O SALAME
Quando se fala da cultura gastronômica italiana, não se pode ignorar a extraordinária e antiga arte que leva à criação do salame. Esta saborosa salsicha é muito mais do que apenas um alimento. Ela abrange uma fascinante parcela de história, artesanato e muitas tradições regionais variadas.
Os meses de inverno sempre foram as épocas preferidas para o processamento de carnes curadas. Um período tão importante que também deixou sua marca na arte. Um exemplo maravilhoso é o baixo-relevo medieval representando o mês de fevereiro na catedral de Ferrara, onde o antigo escultor esculpiu salames e salsichas pendurados para amadurecer em pedra.
A primeira evidência de processamento de carne para preservação remonta aos tempos antigos. A arte de salgar e temperar já era bem conhecida na época romana.

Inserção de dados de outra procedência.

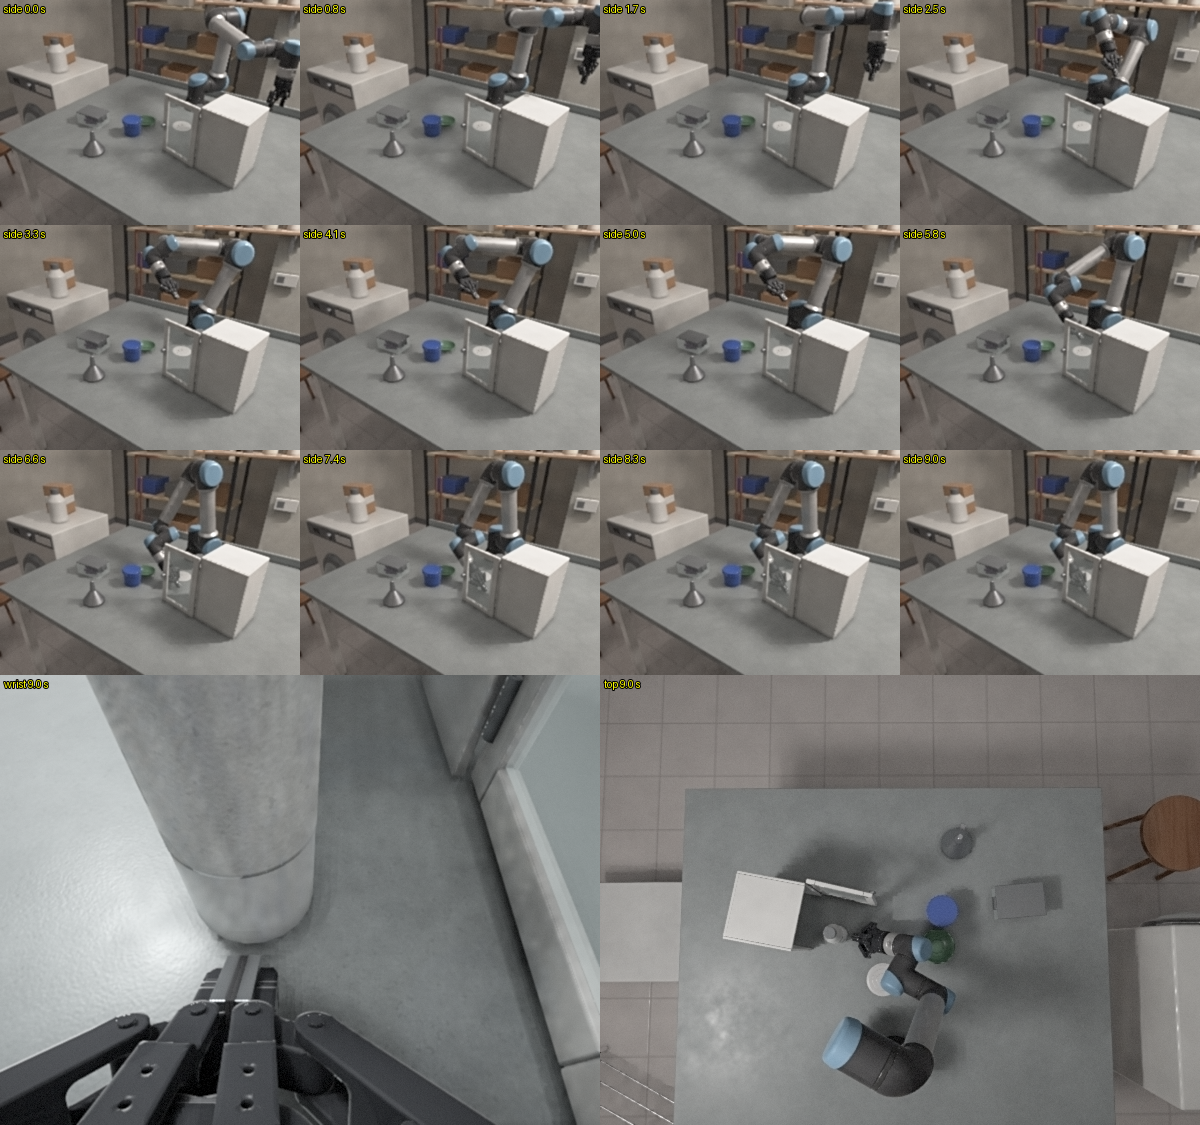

Os romanos usavam técnicas de preservação baseadas em sal, que eram essenciais para prolongar a vida útil da carne em uma época em que a refrigeração não existia. O termo salume na verdade deriva do latim “salumen”, que significa “conjunto de coisas salgadas”.
Um dos embutidos romanos mais conhecidos era a lucanica, uma salsicha que se acredita ser originária da Lucânia (atual Basilicata) e ainda muito apreciada atualmente. O poeta Marco Terêncio Varrão escreveu extensivamente sobre isso, elogiando os lucanianos por sua habilidade em produzir esse salame requintado.
Durante a Idade Média, o processamento da carne suína passou em grande parte para mosteiros e abadias. Os monges conseguiram manter e desenvolver as técnicas de abate de carne de porco transmitidas pelos antigos romanos e espalhá-las para várias áreas, fazendo do salame uma presença constante nas despensas medievais (como testemunha o baixo-relevo ferrarense).
Durante o Renascimento, a arte da charcutaria tornou-se ainda mais refinada. As famílias nobres sempre tentavam oferecer comida requintada aos seus convidados e o salame era muito adequado para ser apresentado como um produto de alta qualidade. A cidade de Norcia, na Úmbria, foi o local de origem de muitos dos artesãos mais habilidosos no manuseio de carne e na produção de salsichas, tanto que a atividade em si era chamada de “norcineria”.
As receitas variavam de região para região, refletindo tradições locais e influências geográficas. O uso de especiarias, vinhos locais e ervas aromáticas tornou-se cada vez mais comum, criando uma riqueza de sabores que tornava único o salame produzido em cada aldeia.
O século XIX viu o início de uma espécie de padronização e codificação das técnicas de produção de salame. Guias e manuais de abate de carne suína começaram a ser publicados, fornecendo uma base de conhecimento comum. Cada território continuou a desenvolver suas próprias especialidades, mas com maior consciência de técnicas de higiene e conservação.
No século XX, o crescimento da indústria alimentícia levou o salame às mesas do mundo todo. Apesar da industrialização, pequenas empresas familiares e produtores artesanais continuaram e continuam a preservar e aprimorar tradições antigas. O resultado é uma extraordinária diversidade de produtos que mantêm a essência do açougue de carne suína italiano.
Entre os mais famosos embutidos italianos, o Salami di Milano certamente ocupa um lugar de honra, conhecido por sua granulação fina e sabor delicado, o Salami di Napoli com sabor mais picante e intenso, a Finocchiona, um embutido típico da Toscana, aromatizado com o uso de sementes de erva-doce e o Salami dei Colli Morenici del Garda, um excelente produto que é o orgulho do interior do maior lago da Itália.
Em muitas regiões italianas, o vinho é adicionado à mistura de carne durante o preparo do salame. Isso não só acrescenta complexidade ao sabor, mas também atua como um conservante natural.